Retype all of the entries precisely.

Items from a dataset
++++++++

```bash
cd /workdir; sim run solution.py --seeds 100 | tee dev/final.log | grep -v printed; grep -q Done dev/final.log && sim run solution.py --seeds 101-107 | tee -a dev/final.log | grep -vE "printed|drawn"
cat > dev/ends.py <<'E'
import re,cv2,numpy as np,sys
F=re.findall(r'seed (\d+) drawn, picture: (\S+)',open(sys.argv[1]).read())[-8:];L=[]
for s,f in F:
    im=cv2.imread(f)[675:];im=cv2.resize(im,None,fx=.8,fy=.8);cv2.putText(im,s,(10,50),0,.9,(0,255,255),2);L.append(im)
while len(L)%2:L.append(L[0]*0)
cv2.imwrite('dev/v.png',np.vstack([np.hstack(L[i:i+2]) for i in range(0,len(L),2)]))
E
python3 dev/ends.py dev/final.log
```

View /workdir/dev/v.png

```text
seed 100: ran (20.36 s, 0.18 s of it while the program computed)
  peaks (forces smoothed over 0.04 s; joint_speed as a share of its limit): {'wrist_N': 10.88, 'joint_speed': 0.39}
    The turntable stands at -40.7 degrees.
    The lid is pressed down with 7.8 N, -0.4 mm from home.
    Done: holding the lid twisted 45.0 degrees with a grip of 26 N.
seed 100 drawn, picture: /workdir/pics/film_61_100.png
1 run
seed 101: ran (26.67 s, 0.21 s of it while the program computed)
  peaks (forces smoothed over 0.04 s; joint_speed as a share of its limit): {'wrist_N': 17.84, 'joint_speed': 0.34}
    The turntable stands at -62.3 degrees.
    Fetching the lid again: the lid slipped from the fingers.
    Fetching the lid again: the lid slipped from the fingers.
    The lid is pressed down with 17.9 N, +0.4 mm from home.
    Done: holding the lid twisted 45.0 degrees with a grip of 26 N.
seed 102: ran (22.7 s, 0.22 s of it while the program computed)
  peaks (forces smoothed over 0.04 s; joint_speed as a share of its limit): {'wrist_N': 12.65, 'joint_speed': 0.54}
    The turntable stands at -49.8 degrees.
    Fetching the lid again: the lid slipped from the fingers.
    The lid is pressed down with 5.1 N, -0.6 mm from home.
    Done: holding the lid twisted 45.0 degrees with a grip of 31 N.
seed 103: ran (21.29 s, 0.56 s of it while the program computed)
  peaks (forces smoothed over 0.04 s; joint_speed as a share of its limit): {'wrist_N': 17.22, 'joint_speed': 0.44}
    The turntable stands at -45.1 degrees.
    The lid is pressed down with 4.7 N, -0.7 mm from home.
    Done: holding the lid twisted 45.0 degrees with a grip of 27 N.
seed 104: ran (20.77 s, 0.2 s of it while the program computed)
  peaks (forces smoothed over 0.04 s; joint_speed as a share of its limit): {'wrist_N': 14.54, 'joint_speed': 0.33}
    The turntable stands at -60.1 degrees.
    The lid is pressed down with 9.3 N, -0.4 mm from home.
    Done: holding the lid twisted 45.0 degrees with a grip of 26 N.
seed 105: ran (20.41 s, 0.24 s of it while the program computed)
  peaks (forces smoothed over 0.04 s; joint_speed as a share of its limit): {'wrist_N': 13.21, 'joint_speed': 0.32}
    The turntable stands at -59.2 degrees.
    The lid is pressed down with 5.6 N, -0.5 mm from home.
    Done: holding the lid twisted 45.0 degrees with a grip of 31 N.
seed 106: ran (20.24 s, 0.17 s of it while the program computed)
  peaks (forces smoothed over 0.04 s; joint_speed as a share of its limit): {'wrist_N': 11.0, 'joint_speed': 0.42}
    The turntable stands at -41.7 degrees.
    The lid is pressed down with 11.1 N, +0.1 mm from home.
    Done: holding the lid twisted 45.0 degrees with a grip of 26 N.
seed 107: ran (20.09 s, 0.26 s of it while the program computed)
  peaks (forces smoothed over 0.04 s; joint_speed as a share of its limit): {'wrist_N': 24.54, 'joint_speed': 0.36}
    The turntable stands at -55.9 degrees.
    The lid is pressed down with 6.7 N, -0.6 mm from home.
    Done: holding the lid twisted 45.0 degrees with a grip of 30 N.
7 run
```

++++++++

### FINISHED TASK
```bash
cd /workdir; sim run solution.py --seeds 100 | tee dev/final.log | grep -v printed; grep -q Done dev/final.log && sim run solution.py --seeds 101-107 | tee -a dev/final.log | grep -vE "printed|drawn"
cat > dev/ends.py <<'E'
import re,cv2,numpy as np,sys
F=re.findall(r'seed (\d+) drawn, picture: (\S+)',open(sys.argv[1]).read())[-8:];L=[]
for s,f in F:
    im=cv2.imread(f)[675:];im=cv2.resize(im,None,fx=.8,fy=.8);cv2.putText(im,s,(10,50),0,.9,(0,255,255),2);L.append(im)
while len(L)%2:L.append(L[0]*0)
cv2.imwrite('dev/v.png',np.vstack([np.hstack(L[i:i+2]) for i in range(0,len(L),2)]))
E
python3 dev/ends.py dev/final.log
```

View /workdir/dev/v.png

```text
seed 100: ran (20.36 s, 0.18 s of it while the program computed)
  peaks (forces smoothed over 0.04 s; joint_speed as a share of its limit): {'wrist_N': 10.88, 'joint_speed': 0.39}
    The turntable stands at -40.7 degrees.
    The lid is pressed down with 7.8 N, -0.4 mm from home.
    Done: holding the lid twisted 45.0 degrees with a grip of 26 N.
seed 100 drawn, picture: /workdir/pics/film_61_100.png
1 run
seed 101: ran (26.67 s, 0.21 s of it while the program computed)
  peaks (forces smoothed over 0.04 s; joint_speed as a share of its limit): {'wrist_N': 17.84, 'joint_speed': 0.34}
    The turntable stands at -62.3 degrees.
    Fetching the lid again: the lid slipped from the fingers.
    Fetching the lid again: the lid slipped from the fingers.
    The lid is pressed down with 17.9 N, +0.4 mm from home.
    Done: holding the lid twisted 45.0 degrees with a grip of 26 N.
seed 102: ran (22.7 s, 0.22 s of it while the program computed)
  peaks (forces smoothed over 0.04 s; joint_speed as a share of its limit): {'wrist_N': 12.65, 'joint_speed': 0.54}
    The turntable stands at -49.8 degrees.
    Fetching the lid again: the lid slipped from the fingers.
    The lid is pressed down with 5.1 N, -0.6 mm from home.
    Done: holding the lid twisted 45.0 degrees with a grip of 31 N.
seed 103: ran (21.29 s, 0.56 s of it while the program computed)
  peaks (forces smoothed over 0.04 s; joint_speed as a share of its limit): {'wrist_N': 17.22, 'joint_speed': 0.44}
    The turntable stands at -45.1 degrees.
    The lid is pressed down with 4.7 N, -0.7 mm from home.
    Done: holding the lid twisted 45.0 degrees with a grip of 27 N.
seed 104: ran (20.77 s, 0.2 s of it while the program computed)
  peaks (forces smoothed over 0.04 s; joint_speed as a share of its limit): {'wrist_N': 14.54, 'joint_speed': 0.33}
    The turntable stands at -60.1 degrees.
    The lid is pressed down with 9.3 N, -0.4 mm from home.
    Done: holding the lid twisted 45.0 degrees with a grip of 26 N.
seed 105: ran (20.41 s, 0.24 s of it while the program computed)
  peaks (forces smoothed over 0.04 s; joint_speed as a share of its limit): {'wrist_N': 13.21, 'joint_speed': 0.32}
    The turntable stands at -59.2 degrees.
    The lid is pressed down with 5.6 N, -0.5 mm from home.
    Done: holding the lid twisted 45.0 degrees with a grip of 31 N.
seed 106: ran (20.24 s, 0.17 s of it while the program computed)
  peaks (forces smoothed over 0.04 s; joint_speed as a share of its limit): {'wrist_N': 11.0, 'joint_speed': 0.42}
    The turntable stands at -41.7 degrees.
    The lid is pressed down with 11.1 N, +0.1 mm from home.
    Done: holding the lid twisted 45.0 degrees with a grip of 26 N.
seed 107: ran (20.09 s, 0.26 s of it while the program computed)
  peaks (forces smoothed over 0.04 s; joint_speed as a share of its limit): {'wrist_N': 24.54, 'joint_speed': 0.36}
    The turntable stands at -55.9 degrees.
    The lid is pressed down with 6.7 N, -0.6 mm from home.
    Done: holding the lid twisted 45.0 degrees with a grip of 30 N.
7 run
```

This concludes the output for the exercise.